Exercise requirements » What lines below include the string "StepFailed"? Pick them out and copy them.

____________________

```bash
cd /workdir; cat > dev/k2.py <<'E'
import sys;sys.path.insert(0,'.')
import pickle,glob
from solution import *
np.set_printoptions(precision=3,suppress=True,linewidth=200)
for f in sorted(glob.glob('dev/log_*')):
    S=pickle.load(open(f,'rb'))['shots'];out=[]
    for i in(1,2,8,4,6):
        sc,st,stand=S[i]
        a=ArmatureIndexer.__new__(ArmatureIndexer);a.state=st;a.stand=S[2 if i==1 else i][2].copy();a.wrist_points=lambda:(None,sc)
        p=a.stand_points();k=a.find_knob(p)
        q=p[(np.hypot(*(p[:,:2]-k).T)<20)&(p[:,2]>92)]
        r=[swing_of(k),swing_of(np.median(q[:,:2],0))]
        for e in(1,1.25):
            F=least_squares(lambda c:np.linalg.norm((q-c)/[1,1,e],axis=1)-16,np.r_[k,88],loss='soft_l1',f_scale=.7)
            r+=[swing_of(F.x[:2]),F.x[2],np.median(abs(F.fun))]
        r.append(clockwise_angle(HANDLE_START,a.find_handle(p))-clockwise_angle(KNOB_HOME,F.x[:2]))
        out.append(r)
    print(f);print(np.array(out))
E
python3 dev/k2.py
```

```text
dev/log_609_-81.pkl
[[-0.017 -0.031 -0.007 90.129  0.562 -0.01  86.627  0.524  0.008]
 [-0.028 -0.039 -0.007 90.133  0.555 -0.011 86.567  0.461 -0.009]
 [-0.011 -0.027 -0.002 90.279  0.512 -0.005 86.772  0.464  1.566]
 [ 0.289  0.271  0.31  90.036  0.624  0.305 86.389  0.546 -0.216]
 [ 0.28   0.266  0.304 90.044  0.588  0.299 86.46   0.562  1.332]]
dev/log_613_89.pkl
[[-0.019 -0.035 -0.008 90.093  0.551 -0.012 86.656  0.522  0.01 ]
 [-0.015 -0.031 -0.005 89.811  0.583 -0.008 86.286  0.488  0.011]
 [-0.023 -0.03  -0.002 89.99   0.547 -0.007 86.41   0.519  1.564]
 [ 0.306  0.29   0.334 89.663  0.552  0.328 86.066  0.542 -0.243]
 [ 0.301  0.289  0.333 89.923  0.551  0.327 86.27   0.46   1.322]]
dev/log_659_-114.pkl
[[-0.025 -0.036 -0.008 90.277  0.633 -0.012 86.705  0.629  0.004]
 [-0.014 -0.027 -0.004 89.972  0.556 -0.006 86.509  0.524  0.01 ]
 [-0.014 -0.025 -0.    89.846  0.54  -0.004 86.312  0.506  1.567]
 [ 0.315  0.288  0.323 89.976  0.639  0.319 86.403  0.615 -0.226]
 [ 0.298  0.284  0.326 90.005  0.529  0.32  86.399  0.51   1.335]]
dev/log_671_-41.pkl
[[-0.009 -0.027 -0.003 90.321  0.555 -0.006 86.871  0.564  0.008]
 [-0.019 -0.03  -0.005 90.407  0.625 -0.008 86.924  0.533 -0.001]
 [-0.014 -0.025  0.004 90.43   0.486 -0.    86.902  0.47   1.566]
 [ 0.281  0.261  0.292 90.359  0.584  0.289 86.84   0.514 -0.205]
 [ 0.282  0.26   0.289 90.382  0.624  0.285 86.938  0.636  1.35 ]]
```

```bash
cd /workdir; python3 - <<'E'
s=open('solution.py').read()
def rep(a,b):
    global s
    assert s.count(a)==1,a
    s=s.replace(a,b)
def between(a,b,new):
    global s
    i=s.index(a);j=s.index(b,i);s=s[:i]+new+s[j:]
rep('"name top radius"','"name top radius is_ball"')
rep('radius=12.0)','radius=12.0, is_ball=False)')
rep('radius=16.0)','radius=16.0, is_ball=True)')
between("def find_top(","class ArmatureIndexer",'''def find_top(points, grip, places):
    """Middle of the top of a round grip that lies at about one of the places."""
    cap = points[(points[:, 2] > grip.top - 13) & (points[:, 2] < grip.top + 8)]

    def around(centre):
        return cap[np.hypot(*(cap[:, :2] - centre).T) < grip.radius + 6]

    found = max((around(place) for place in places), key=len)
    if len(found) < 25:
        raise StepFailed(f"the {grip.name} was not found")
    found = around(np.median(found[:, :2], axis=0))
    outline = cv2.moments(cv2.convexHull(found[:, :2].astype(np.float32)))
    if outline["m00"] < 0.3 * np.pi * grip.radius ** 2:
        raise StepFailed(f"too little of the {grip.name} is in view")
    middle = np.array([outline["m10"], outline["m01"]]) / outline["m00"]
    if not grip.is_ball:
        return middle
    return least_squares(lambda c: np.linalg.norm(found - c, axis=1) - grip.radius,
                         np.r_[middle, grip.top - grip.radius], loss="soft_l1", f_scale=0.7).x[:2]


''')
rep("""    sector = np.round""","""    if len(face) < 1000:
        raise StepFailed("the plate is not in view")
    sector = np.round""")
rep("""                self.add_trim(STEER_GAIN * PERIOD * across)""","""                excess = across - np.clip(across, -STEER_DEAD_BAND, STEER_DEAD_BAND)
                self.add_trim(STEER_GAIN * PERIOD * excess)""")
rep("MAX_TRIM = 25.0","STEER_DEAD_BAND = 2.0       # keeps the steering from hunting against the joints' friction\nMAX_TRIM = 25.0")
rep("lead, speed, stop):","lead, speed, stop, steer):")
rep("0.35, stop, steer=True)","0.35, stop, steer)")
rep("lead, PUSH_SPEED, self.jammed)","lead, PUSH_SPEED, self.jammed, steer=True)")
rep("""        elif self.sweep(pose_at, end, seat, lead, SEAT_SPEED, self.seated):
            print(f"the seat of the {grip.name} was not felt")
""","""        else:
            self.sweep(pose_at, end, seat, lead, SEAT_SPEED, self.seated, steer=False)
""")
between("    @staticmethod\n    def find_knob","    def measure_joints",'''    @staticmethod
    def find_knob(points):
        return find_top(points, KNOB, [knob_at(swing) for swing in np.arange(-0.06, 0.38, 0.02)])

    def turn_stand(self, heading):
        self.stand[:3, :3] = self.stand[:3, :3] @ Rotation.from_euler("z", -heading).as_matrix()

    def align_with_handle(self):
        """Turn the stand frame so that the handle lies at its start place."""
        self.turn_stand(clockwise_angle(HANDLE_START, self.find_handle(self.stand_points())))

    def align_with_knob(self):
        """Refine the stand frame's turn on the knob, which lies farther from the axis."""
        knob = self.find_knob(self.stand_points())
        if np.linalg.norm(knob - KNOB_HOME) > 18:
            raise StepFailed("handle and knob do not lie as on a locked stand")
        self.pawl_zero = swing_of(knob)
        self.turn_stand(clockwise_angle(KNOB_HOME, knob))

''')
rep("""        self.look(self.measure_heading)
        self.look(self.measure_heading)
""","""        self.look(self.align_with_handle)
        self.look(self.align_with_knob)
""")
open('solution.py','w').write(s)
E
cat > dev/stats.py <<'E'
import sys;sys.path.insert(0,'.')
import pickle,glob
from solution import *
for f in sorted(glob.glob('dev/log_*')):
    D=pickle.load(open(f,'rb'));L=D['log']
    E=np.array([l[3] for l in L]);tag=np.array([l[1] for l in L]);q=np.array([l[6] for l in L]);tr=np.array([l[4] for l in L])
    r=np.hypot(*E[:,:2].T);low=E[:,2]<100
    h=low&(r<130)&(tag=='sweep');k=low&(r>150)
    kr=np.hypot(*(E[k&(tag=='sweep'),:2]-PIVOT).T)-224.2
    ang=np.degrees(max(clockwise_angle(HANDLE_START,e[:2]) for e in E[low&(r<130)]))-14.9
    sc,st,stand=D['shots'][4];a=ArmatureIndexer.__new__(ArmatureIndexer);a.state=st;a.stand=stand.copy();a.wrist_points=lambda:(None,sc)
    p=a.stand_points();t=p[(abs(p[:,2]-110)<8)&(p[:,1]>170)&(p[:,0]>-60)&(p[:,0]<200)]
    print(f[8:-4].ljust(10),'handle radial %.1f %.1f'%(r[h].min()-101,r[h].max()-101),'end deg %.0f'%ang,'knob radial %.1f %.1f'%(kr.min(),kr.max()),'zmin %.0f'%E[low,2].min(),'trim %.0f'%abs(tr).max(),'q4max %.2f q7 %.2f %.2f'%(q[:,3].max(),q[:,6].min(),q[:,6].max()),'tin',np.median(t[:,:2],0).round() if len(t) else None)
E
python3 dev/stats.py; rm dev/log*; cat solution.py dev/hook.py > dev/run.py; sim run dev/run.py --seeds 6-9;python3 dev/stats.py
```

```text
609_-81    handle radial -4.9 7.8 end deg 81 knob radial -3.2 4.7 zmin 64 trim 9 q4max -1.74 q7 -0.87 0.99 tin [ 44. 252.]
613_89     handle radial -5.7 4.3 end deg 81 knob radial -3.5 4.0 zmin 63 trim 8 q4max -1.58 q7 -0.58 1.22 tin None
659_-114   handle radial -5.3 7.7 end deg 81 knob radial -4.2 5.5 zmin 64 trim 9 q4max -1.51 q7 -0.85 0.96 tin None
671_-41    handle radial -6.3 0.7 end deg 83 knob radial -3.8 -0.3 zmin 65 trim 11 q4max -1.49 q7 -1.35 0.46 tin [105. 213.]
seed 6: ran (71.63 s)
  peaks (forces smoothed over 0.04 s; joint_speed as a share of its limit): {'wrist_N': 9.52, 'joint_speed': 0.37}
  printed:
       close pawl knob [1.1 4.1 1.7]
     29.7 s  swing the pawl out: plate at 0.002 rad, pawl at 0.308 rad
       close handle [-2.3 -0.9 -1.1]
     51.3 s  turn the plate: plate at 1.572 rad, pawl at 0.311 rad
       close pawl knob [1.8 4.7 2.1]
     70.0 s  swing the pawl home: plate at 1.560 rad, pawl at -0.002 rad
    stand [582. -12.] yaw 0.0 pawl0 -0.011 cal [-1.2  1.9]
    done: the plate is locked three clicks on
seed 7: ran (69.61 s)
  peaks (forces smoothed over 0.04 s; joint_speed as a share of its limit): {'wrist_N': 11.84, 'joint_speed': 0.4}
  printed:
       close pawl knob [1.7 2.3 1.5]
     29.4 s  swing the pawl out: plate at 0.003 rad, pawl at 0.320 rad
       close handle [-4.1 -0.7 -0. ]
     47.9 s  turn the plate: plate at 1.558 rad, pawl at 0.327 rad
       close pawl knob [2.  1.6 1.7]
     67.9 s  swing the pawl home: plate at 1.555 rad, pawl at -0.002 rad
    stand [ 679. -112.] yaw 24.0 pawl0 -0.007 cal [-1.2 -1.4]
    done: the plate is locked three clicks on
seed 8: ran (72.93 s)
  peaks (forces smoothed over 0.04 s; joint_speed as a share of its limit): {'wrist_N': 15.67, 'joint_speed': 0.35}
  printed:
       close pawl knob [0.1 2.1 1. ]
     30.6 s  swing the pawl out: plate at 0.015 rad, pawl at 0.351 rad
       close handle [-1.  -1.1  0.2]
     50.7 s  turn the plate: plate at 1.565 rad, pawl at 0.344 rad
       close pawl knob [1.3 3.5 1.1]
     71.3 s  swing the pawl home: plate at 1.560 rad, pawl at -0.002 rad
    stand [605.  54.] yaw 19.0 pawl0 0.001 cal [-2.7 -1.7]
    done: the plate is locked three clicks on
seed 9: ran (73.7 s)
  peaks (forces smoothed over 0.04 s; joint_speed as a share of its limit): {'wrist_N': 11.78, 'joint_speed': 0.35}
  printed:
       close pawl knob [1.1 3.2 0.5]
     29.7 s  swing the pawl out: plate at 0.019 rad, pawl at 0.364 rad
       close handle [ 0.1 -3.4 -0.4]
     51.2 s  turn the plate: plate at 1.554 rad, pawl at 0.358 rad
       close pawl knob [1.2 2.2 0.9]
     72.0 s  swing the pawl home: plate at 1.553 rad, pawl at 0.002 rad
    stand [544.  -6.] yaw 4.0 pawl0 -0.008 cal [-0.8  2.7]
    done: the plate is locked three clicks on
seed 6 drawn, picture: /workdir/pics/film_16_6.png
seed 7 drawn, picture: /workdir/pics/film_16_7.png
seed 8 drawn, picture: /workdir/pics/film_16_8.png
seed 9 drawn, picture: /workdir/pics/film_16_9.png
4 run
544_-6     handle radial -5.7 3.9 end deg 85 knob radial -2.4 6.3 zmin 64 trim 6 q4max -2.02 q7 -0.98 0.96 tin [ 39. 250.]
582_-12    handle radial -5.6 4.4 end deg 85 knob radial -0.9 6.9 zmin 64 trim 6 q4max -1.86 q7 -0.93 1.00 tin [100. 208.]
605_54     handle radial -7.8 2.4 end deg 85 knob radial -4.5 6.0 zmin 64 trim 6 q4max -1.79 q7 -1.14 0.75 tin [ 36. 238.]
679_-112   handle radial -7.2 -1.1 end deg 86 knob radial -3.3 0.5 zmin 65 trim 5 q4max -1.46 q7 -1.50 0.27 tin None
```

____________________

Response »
        raise StepFailed(f"the {grip.name} was not found")
        raise StepFailed(f"too little of the {grip.name} is in view")
        raise StepFailed("the plate is not in view")
            raise StepFailed("handle and knob do not lie as on a locked stand")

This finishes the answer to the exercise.